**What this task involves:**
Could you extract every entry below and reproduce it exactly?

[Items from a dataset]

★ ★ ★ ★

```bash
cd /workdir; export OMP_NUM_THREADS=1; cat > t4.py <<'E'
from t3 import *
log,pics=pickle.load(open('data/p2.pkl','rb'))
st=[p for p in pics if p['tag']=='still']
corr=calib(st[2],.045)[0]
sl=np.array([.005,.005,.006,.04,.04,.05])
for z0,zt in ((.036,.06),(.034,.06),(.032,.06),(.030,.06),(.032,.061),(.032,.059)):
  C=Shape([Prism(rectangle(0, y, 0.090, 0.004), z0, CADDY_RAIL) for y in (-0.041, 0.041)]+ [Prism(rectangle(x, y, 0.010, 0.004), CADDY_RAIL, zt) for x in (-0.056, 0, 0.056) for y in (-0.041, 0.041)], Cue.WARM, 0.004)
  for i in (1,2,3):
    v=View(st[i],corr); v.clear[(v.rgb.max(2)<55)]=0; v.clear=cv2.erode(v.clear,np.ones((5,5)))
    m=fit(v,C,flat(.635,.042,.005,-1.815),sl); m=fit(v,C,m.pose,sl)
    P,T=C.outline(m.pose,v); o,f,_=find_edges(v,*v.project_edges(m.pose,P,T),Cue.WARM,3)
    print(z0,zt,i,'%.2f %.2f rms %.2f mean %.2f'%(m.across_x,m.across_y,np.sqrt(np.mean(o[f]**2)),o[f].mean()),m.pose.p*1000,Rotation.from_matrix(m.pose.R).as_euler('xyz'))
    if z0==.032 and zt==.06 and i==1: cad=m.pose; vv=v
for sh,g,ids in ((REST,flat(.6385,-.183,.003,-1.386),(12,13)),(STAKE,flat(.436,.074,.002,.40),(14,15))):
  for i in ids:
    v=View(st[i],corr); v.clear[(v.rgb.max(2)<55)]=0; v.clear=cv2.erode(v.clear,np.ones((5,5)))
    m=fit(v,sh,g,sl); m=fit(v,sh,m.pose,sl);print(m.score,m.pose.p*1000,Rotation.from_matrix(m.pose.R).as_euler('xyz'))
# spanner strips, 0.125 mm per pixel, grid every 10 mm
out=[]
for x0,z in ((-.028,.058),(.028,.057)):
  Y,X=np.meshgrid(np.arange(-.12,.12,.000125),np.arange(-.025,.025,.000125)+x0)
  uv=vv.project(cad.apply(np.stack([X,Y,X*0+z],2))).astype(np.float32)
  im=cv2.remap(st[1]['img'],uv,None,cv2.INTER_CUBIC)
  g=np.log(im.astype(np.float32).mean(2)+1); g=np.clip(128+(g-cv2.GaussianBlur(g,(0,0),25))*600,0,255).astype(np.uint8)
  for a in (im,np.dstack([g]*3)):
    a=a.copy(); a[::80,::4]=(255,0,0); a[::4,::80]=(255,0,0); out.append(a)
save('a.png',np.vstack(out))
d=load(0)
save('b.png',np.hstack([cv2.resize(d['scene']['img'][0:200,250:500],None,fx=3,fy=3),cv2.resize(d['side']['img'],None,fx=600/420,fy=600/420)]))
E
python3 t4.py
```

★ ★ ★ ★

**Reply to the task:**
```bash
cd /workdir; export OMP_NUM_THREADS=1; cat > t4.py <<'E'
from t3 import *
log,pics=pickle.load(open('data/p2.pkl','rb'))
st=[p for p in pics if p['tag']=='still']
corr=calib(st[2],.045)[0]
sl=np.array([.005,.005,.006,.04,.04,.05])
for z0,zt in ((.036,.06),(.034,.06),(.032,.06),(.030,.06),(.032,.061),(.032,.059)):
  C=Shape([Prism(rectangle(0, y, 0.090, 0.004), z0, CADDY_RAIL) for y in (-0.041, 0.041)]+ [Prism(rectangle(x, y, 0.010, 0.004), CADDY_RAIL, zt) for x in (-0.056, 0, 0.056) for y in (-0.041, 0.041)], Cue.WARM, 0.004)
  for i in (1,2,3):
    v=View(st[i],corr); v.clear[(v.rgb.max(2)<55)]=0; v.clear=cv2.erode(v.clear,np.ones((5,5)))
    m=fit(v,C,flat(.635,.042,.005,-1.815),sl); m=fit(v,C,m.pose,sl)
    P,T=C.outline(m.pose,v); o,f,_=find_edges(v,*v.project_edges(m.pose,P,T),Cue.WARM,3)
    print(z0,zt,i,'%.2f %.2f rms %.2f mean %.2f'%(m.across_x,m.across_y,np.sqrt(np.mean(o[f]**2)),o[f].mean()),m.pose.p*1000,Rotation.from_matrix(m.pose.R).as_euler('xyz'))
    if z0==.032 and zt==.06 and i==1: cad=m.pose; vv=v
for sh,g,ids in ((REST,flat(.6385,-.183,.003,-1.386),(12,13)),(STAKE,flat(.436,.074,.002,.40),(14,15))):
  for i in ids:
    v=View(st[i],corr); v.clear[(v.rgb.max(2)<55)]=0; v.clear=cv2.erode(v.clear,np.ones((5,5)))
    m=fit(v,sh,g,sl); m=fit(v,sh,m.pose,sl);print(m.score,m.pose.p*1000,Rotation.from_matrix(m.pose.R).as_euler('xyz'))
# spanner strips, 0.125 mm per pixel, grid every 10 mm
out=[]
for x0,z in ((-.028,.058),(.028,.057)):
  Y,X=np.meshgrid(np.arange(-.12,.12,.000125),np.arange(-.025,.025,.000125)+x0)
  uv=vv.project(cad.apply(np.stack([X,Y,X*0+z],2))).astype(np.float32)
  im=cv2.remap(st[1]['img'],uv,None,cv2.INTER_CUBIC)
  g=np.log(im.astype(np.float32).mean(2)+1); g=np.clip(128+(g-cv2.GaussianBlur(g,(0,0),25))*600,0,255).astype(np.uint8)
  for a in (im,np.dstack([g]*3)):
    a=a.copy(); a[::80,::4]=(255,0,0); a[::4,::80]=(255,0,0); out.append(a)
save('a.png',np.vstack(out))
d=load(0)
save('b.png',np.hstack([cv2.resize(d['scene']['img'][0:200,250:500],None,fx=3,fy=3),cv2.resize(d['side']['img'],None,fx=600/420,fy=600/420)]))
E
python3 t4.py
```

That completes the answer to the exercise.